Le «Tenebre» di Couperin nella magia del Canto di Orfeo al monastero di San Maurizio
Nella chiesa di San Maurizio l’ensemble Il canto di Orfeo interpreta Couperin
Ieri Gianluca Capuano era a Firenze per provare l’ «Idomeneo» che dirigerà al Maggio Musicale: «Un Mozart diverso da quello, magnifico, cui li aveva abituati Mehta: tempi più rapidi, suono più snello, articolazione più pronunciata delle frasi»; il tipico piglio da barocchista che suona secondo le prassi esecutive dell’epoca: «Mi han chiamato per questo, volevano un Mozart così, gli orchestrali erano curiosi e disponibili. È un approccio che ha avuto una rapida crescita e continua ad aumentare costantemente il suo pubblico». Anche per questo con Il canto d’Orfeo, l’ensemble vocale e strumentale che ha fondato nel 2005 nella sua Milano, Capuano organizza in San Maurizio dei Vespri dedicati al repertorio antico, soprattutto quello desueto. Oggi (ore 18.30, c.so Magenta 13, € 15, 02.88.44.52.08) è la volta delle «Leçons de ténèbres» di Couperin: «Pagine di incredibile profondità, dove a differenza della generazione di Lully si vede come in Francia ci si inizi a staccare in misura netta dallo stile italiano, soprattutto quello vocale», spiega il 49enne cembalista-direttore: «C’è un’ornamentazione più naturale e libera, la struttura armonica è decisamente complessa, non aliena da cromatismi: per questo l’impressione che dà all’ascoltatore di oggi è quella di una maggior distanza rispetto ad esempio al Bach delle Passioni».
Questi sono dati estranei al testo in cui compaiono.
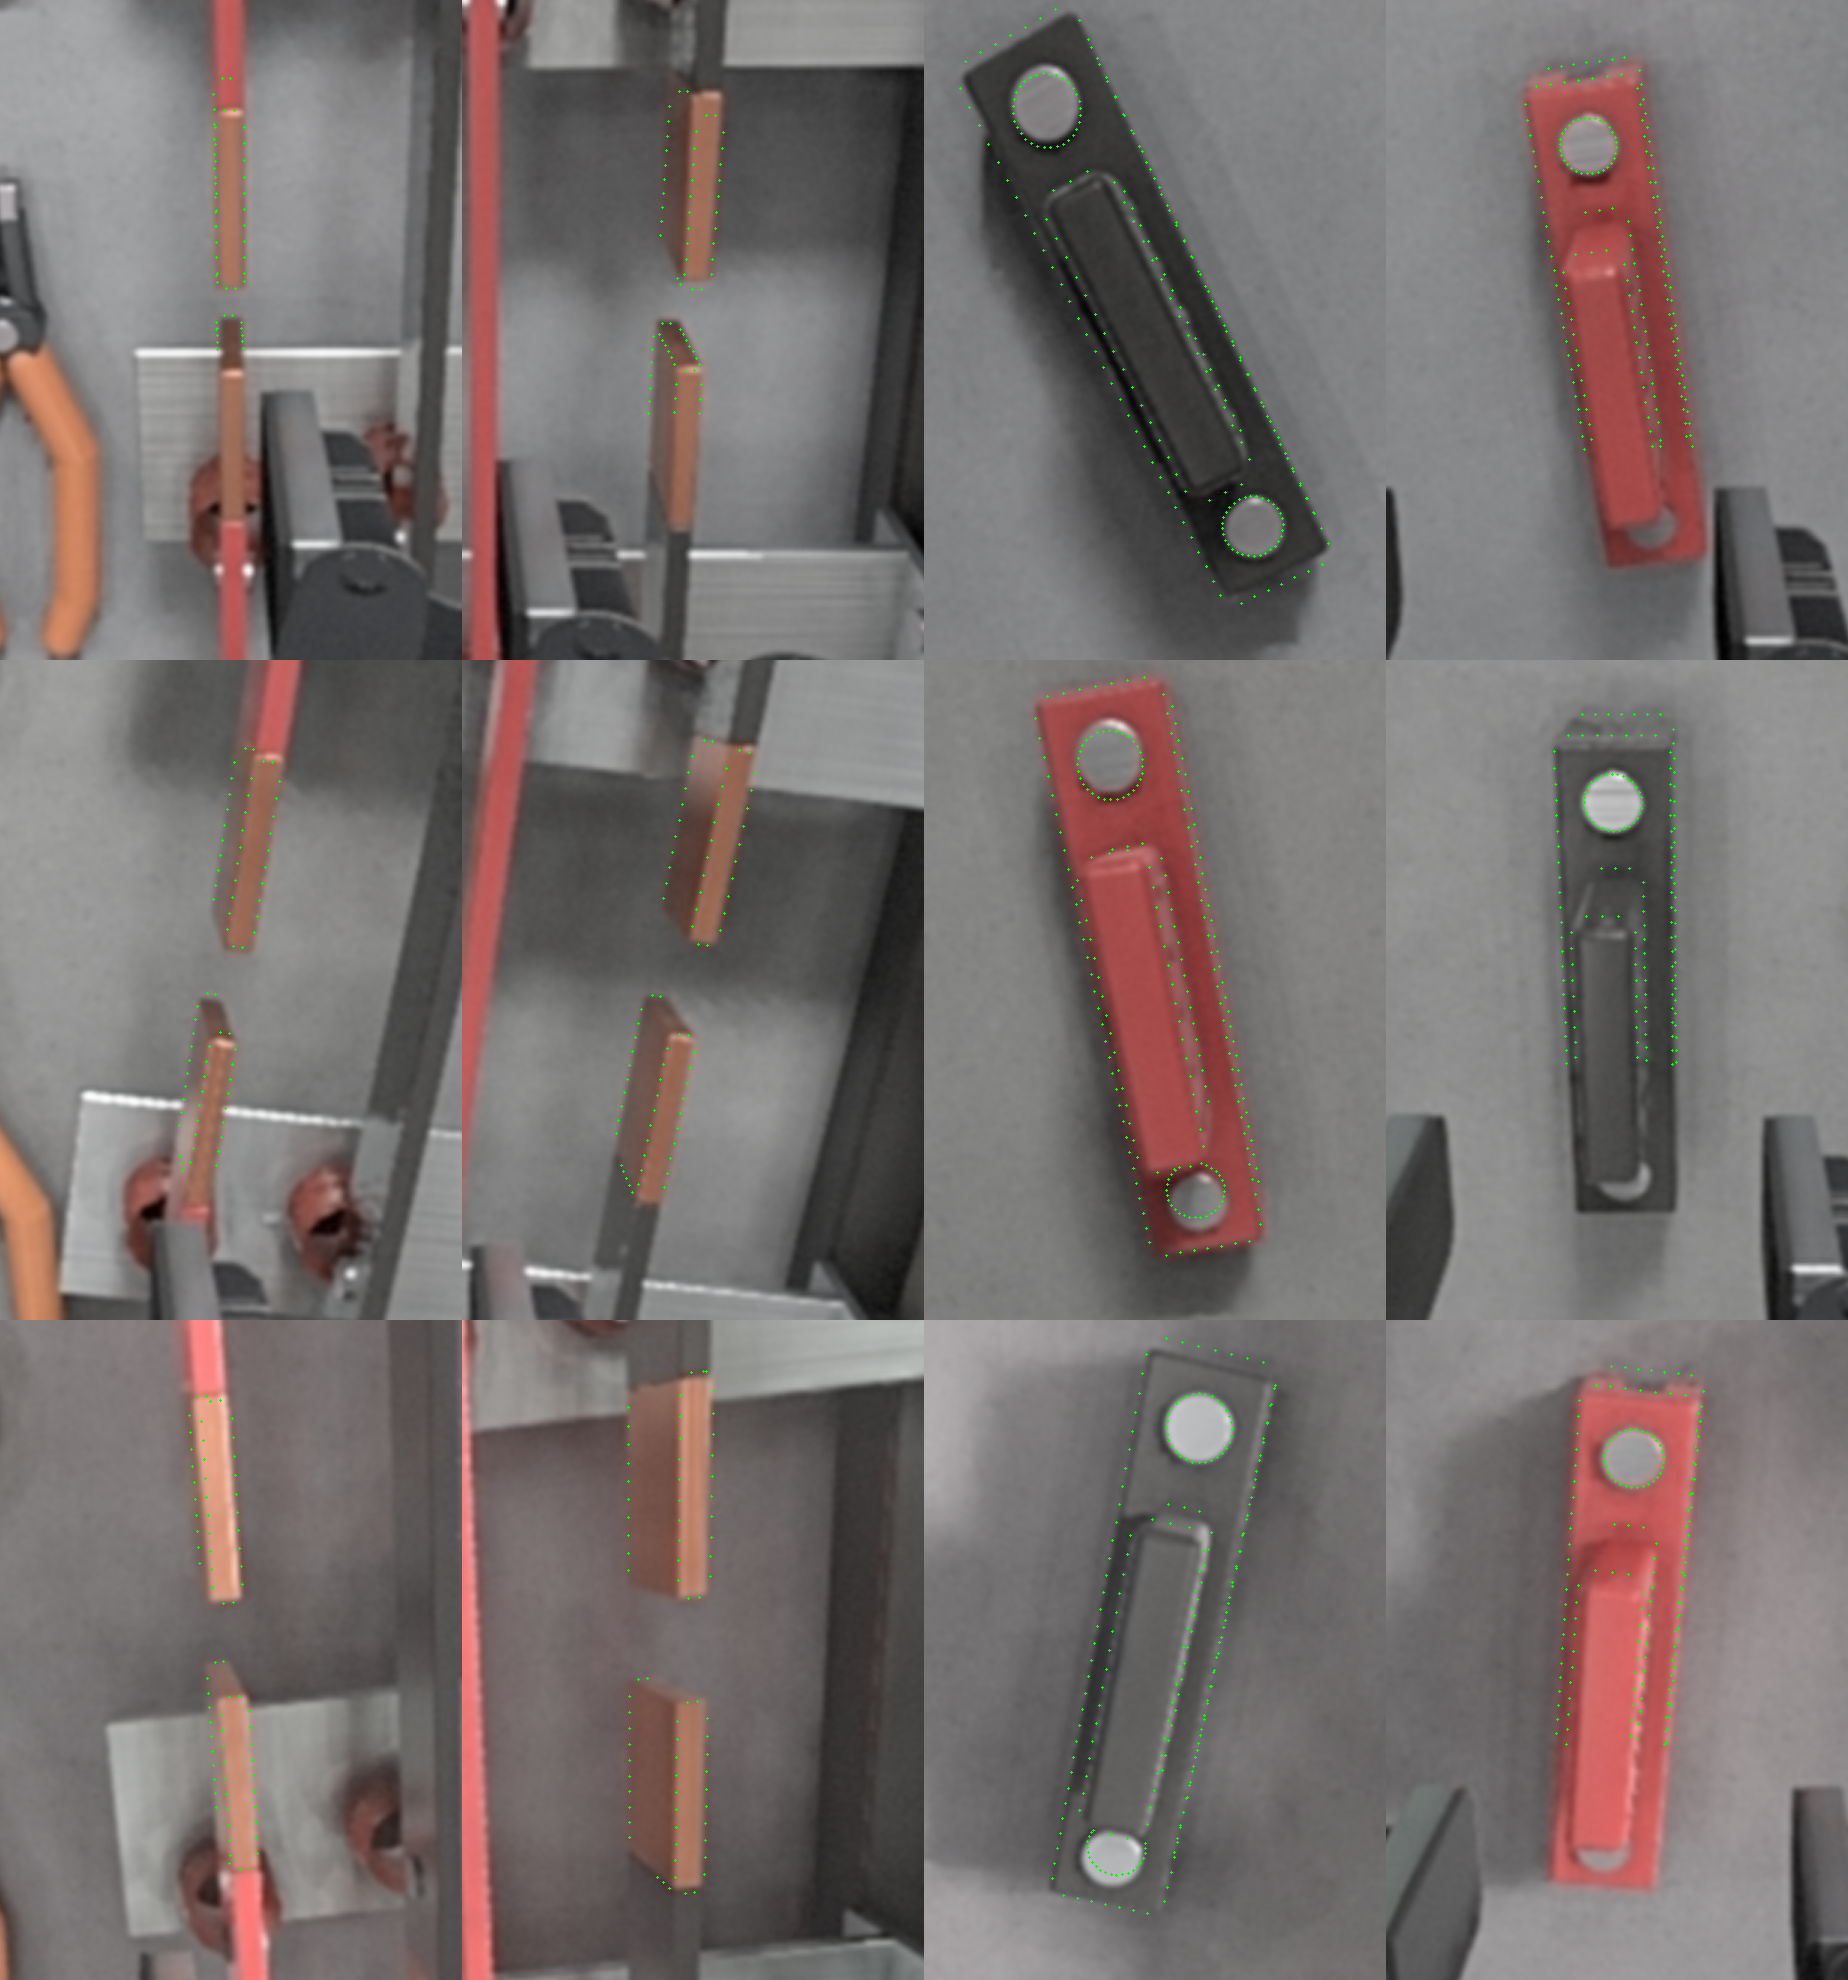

Distanza non vuol dire distacco: «Tutt’altro, è una musica espressiva e comunicativa; Couperin segue il testo in modo pedissequo, cerca di tradurre in note ogni verso delle “Lamentazioni” del profeta Geremia; l’effetto è potente, dalla musica si sprigiona una suggestiva dimensione teatrale». Couperin compose le «Leçons de ténèbres» per la Settimana Santa del 1714; ci sono giunte solo quelle del mercoledì, mentre quelle del giovedì e del venerdì sono andate perdute. «Noi le estrapoliamo dal contesto liturgico per il quale erano state concepite; saremo tra gli affreschi di Luini, ma dobbiamo immaginarci l’abbazia di Longchamp illuminata solo dalle candele, che via via si spengono immergendo i fedeli nelle tenebre».